边区连续两年的严重灾荒,敌人趁火打劫,刮起造谣破坏之风。灾区的部分干部和灾民也产生了一些消极、悲观、失望的情绪。市场上物价波动,食品价格大涨,衣物家具等的...
日本侵略军对华北敌后抗日根据地的扫荡,自一九四一年开始加剧,并在铁路、公路两侧构筑封锁沟墙,晋冀鲁豫边区形势日渐严重,四个行署区之间的交通已很困难,从一九四二年起,冀南区已成为游击根据地。正当边区军民集中力量展开对敌斗争,反击蚕食之际,一九四二、一九四三两年连续发生了五十年来最严重的旱灾。冀南区大部分地区、太行区的三个专区、冀鲁豫区沙区和沿平汉铁路东侧,农业收成平均只达到二成至三成左右,个别村庄甚至颗粒无收。整个晋冀鲁豫边区需要救济的灾民约有一百五六十万人。由于两年大旱,一九四三年七月间,太行区的武安、磁县、沙河、林北县,冀南区的大名、魏县、元城等县又发生了蝗虫灾害。蝗虫最多的地方飞起来遮天蔽日,落到地里,几亩几十亩庄稼倾刻被吃光,落到树上树叶被吃光,落到人的头上也有被咬伤的。同年八、九月暴雨又成灾,太行区浊漳河和清漳河两岸冲走大量滩地,冀南区、冀鲁豫区的卫河、运河、滏阳等河多处决口,不少县区一片汪洋,淹没村庄三、四千个。
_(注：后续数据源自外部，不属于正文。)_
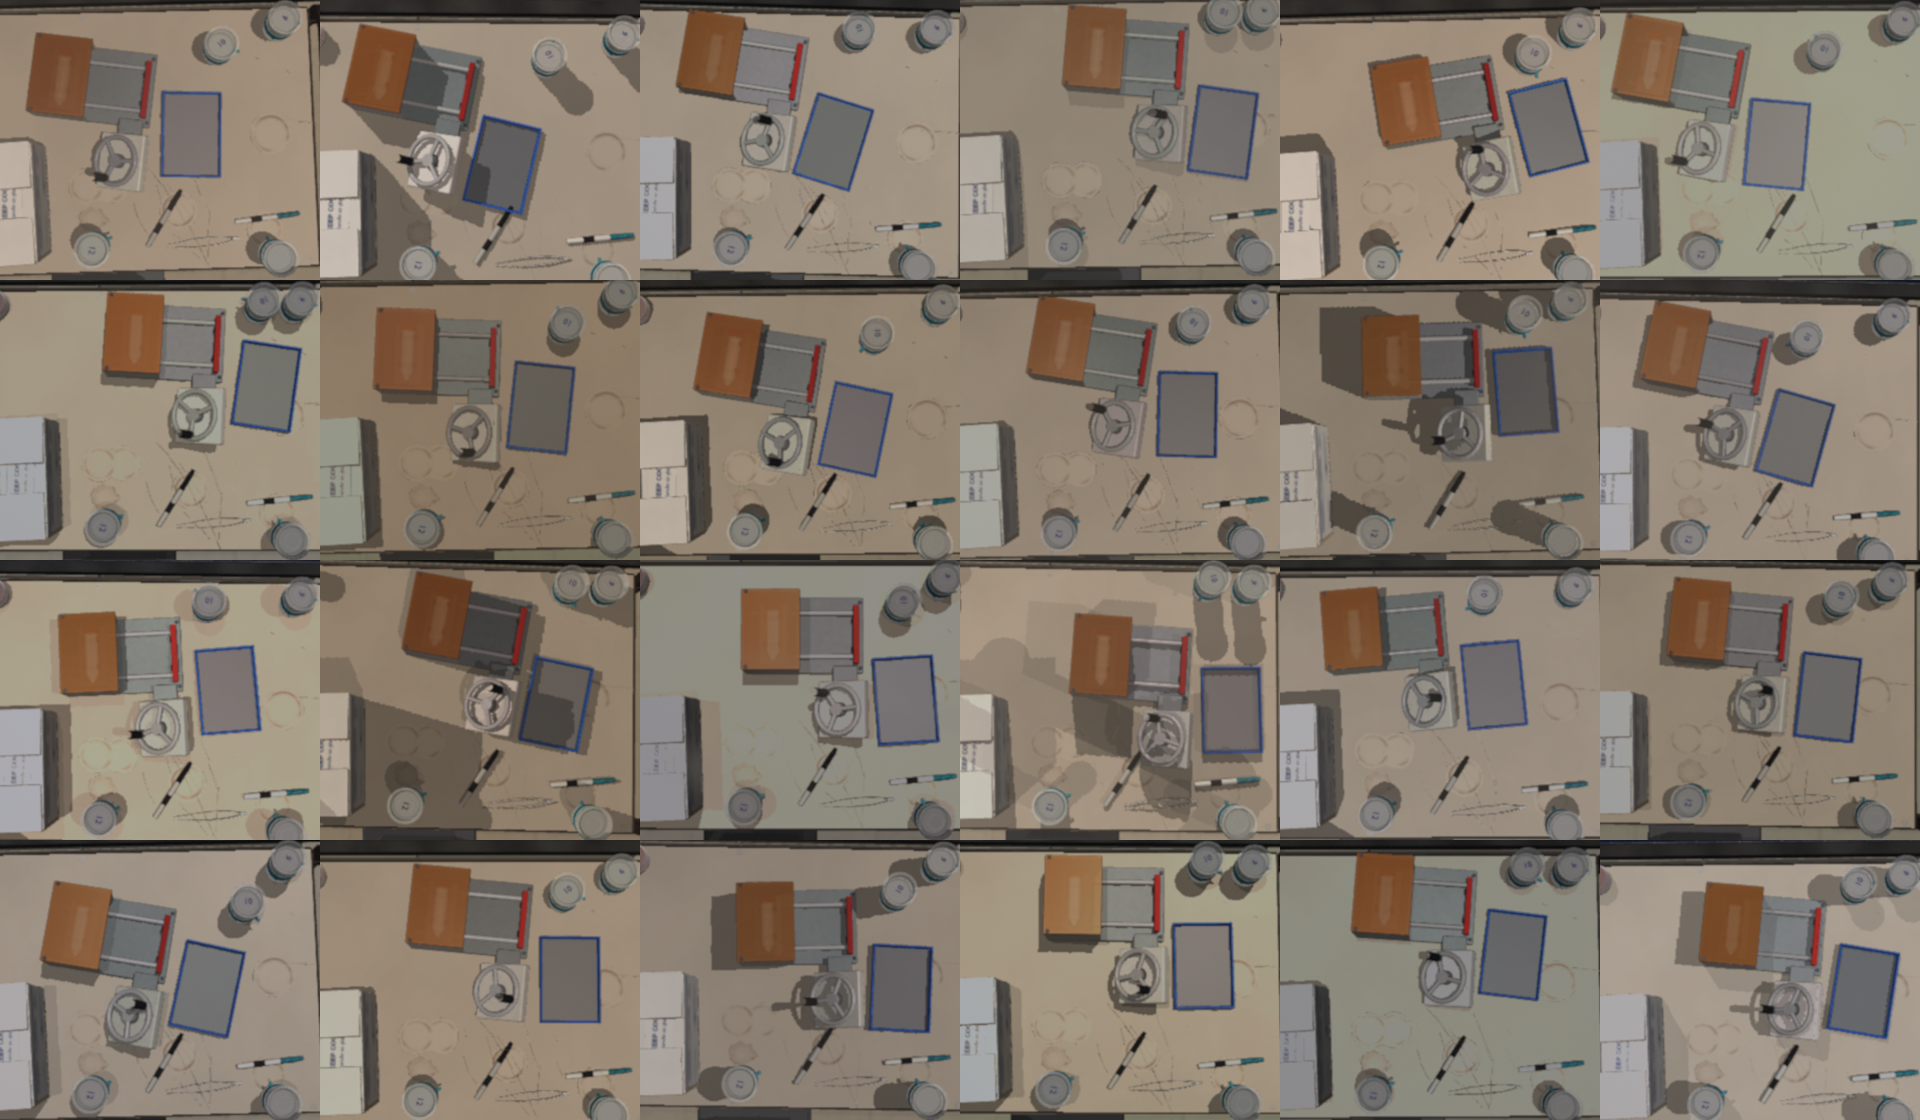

边区连续两年的严重灾荒,敌人趁火打劫,刮起造谣破坏之风。灾区的部分干部和灾民也产生了一些消极、悲观、失望的情绪。市场上物价波动,食品价格大涨,衣物家具等的价格则大跌。社会秩序动荡,人心不安。面对这种形势,中共中央北方局、太行分局,八路军前方总部,一二九师师部,边区政府等党政军领导机关,先后发出了救灾的决定和指示,号召边区军民一面要继续加强对敌斗争,深入贯彻减租减息政策;一面要以度荒为中心,开展群众性的救灾度荒运动。
当时的救灾度荒方针和办法有以下几项:
一、减免灾区人民公粮征收。仅太行、冀南两区,一九四二年的公粮比一九四一年减免了三分之一到二分之一,有的县减免三分之二。据回忆,太行区一九四二年减征公粮达三千另八十万斤。
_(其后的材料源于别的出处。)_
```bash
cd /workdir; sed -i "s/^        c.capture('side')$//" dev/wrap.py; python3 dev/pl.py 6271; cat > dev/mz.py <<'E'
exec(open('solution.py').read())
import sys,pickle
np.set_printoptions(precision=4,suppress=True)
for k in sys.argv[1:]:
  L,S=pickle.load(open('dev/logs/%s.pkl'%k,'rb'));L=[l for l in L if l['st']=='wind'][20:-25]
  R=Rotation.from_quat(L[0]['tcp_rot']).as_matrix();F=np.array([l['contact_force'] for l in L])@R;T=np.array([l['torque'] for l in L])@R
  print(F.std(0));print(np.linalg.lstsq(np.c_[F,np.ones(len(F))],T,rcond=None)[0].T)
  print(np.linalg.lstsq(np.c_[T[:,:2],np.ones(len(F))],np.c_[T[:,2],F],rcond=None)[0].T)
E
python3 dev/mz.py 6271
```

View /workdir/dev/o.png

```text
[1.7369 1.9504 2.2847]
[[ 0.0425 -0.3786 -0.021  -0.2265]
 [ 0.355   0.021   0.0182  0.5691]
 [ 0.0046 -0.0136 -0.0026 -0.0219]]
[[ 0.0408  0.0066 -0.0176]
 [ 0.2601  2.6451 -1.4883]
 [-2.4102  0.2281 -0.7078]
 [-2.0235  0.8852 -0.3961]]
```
二、增拨粮食救济灾区。太行区,在一九四二年拨出救济粮五百六十万斤(当时每个灾民每天救济粮以新秤四两计算),通过贸易,由西部非灾区购粮调剂供应东部灾区(加变卖公粮)达四千六百万斤。银行贷放救灾款二千万元。太岳区,一九四三年拨灾区救济粮和贷粮达六十多万斤,调剂粮食三百二十六万斤。冀南区一九四四年春,贷给灾民粮食六百万斤救济春荒,支援春耕。冀鲁豫区,一九四三年除拨粮救济本区灾民外,还支援冀南区粮食三百万斤,麦种五十万斤。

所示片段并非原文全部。